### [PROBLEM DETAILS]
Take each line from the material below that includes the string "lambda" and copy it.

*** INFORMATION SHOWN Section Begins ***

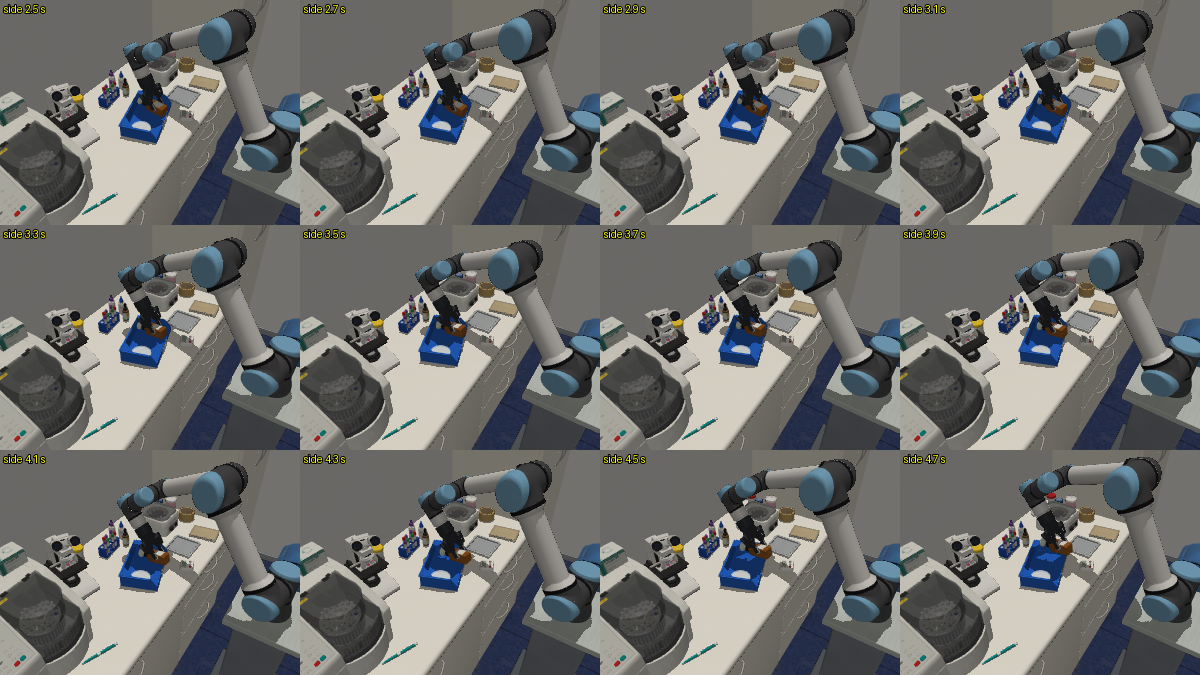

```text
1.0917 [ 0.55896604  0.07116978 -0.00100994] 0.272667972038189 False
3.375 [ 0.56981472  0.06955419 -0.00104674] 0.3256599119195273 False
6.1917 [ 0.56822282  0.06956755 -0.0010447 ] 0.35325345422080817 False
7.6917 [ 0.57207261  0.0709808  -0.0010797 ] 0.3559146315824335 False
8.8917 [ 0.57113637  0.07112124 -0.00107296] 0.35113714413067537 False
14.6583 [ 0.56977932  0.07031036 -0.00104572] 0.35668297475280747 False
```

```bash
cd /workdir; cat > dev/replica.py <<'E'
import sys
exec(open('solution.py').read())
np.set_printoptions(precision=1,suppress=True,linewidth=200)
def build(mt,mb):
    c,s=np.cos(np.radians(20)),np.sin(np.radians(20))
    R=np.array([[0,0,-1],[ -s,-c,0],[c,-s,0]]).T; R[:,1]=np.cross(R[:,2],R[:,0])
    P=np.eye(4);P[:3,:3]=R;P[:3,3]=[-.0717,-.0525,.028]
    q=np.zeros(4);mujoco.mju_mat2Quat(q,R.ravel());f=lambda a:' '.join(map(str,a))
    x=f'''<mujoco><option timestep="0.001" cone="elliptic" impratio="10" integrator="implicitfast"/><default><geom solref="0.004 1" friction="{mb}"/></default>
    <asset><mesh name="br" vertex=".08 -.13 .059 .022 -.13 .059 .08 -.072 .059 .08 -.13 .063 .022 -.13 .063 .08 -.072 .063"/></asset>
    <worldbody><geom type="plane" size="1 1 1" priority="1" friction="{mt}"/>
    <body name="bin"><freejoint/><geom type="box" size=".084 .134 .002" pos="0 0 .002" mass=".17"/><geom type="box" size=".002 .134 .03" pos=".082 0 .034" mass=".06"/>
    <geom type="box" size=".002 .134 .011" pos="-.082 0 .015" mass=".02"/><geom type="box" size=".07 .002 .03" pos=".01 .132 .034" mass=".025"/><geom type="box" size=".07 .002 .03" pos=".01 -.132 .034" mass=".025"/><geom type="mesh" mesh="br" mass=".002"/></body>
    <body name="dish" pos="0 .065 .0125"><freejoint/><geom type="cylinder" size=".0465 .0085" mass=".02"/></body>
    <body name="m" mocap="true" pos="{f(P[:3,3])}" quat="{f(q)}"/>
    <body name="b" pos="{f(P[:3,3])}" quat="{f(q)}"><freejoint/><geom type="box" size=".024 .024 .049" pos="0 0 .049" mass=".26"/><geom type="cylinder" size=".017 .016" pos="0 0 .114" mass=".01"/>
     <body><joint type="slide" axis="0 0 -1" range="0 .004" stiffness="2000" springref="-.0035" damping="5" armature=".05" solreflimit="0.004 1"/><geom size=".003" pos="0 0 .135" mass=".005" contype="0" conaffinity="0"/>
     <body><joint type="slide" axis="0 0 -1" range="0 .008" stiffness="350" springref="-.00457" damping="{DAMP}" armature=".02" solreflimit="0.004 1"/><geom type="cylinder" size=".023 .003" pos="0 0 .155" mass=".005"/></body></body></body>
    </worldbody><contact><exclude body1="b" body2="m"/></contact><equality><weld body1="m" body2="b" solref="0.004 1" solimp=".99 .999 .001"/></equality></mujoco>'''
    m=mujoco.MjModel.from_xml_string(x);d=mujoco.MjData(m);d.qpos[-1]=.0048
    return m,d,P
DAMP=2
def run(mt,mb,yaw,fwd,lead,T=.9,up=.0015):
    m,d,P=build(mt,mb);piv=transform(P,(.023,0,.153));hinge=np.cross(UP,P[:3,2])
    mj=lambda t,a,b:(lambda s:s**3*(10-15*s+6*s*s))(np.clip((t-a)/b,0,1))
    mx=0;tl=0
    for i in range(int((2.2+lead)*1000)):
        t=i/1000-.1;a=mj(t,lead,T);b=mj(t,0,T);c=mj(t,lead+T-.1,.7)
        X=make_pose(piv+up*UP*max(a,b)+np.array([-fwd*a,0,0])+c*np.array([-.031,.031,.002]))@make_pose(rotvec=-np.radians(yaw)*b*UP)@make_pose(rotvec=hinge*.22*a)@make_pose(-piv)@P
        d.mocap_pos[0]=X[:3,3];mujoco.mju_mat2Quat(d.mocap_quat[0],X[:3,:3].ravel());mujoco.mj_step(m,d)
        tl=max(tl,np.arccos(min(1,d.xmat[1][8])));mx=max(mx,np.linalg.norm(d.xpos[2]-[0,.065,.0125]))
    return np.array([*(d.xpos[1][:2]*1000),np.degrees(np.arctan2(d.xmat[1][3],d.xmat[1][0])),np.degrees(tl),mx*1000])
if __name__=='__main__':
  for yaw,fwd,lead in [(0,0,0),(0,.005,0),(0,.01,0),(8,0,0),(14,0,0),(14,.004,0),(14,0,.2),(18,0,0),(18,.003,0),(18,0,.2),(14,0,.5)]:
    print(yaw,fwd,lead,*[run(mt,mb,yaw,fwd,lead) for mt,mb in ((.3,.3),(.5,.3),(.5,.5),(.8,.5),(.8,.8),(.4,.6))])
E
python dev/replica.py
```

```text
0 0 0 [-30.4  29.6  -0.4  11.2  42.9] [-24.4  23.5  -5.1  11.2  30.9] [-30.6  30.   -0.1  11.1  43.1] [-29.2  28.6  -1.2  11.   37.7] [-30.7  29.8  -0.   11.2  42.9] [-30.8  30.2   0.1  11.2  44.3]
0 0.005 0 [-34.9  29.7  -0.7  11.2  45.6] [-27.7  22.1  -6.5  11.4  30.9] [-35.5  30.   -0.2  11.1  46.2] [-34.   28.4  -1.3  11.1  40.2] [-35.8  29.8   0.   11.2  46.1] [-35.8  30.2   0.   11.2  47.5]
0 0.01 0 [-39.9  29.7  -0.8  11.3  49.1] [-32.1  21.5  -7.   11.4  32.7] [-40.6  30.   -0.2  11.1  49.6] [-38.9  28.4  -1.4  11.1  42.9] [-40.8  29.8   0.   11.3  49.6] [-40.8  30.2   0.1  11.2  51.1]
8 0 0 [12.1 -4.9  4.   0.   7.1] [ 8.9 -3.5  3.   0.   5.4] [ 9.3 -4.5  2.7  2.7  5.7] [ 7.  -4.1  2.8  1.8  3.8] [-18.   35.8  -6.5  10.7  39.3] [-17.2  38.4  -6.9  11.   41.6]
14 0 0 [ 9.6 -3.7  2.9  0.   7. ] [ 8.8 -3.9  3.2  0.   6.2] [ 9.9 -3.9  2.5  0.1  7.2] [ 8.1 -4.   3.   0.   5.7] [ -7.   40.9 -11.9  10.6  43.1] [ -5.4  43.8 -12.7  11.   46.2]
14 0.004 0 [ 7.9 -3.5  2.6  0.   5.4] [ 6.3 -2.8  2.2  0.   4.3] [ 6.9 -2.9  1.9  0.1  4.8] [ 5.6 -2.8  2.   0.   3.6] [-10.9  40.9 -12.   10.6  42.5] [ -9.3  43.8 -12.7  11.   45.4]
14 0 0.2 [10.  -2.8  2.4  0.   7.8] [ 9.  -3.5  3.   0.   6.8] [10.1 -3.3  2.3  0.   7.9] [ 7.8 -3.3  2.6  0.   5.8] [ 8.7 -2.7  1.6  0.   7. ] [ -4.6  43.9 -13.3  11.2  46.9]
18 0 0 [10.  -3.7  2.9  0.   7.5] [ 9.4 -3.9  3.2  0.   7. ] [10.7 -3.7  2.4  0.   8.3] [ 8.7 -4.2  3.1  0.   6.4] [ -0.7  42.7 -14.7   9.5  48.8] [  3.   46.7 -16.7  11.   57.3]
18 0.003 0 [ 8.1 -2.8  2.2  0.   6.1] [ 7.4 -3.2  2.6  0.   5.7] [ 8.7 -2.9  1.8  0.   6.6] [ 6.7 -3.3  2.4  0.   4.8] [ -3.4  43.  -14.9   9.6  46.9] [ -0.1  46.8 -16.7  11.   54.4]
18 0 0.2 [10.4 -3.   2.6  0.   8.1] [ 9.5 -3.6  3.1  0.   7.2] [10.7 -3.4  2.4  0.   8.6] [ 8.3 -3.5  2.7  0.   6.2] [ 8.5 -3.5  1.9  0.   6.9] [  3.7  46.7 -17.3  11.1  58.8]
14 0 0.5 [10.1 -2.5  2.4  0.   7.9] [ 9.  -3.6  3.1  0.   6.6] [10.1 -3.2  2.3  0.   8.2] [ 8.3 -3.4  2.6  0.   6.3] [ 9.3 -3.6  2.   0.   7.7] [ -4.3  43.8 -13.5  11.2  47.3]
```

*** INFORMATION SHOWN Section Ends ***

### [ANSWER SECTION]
    q=np.zeros(4);mujoco.mju_mat2Quat(q,R.ravel());f=lambda a:' '.join(map(str,a))
    mj=lambda t,a,b:(lambda s:s**3*(10-15*s+6*s*s))(np.clip((t-a)/b,0,1))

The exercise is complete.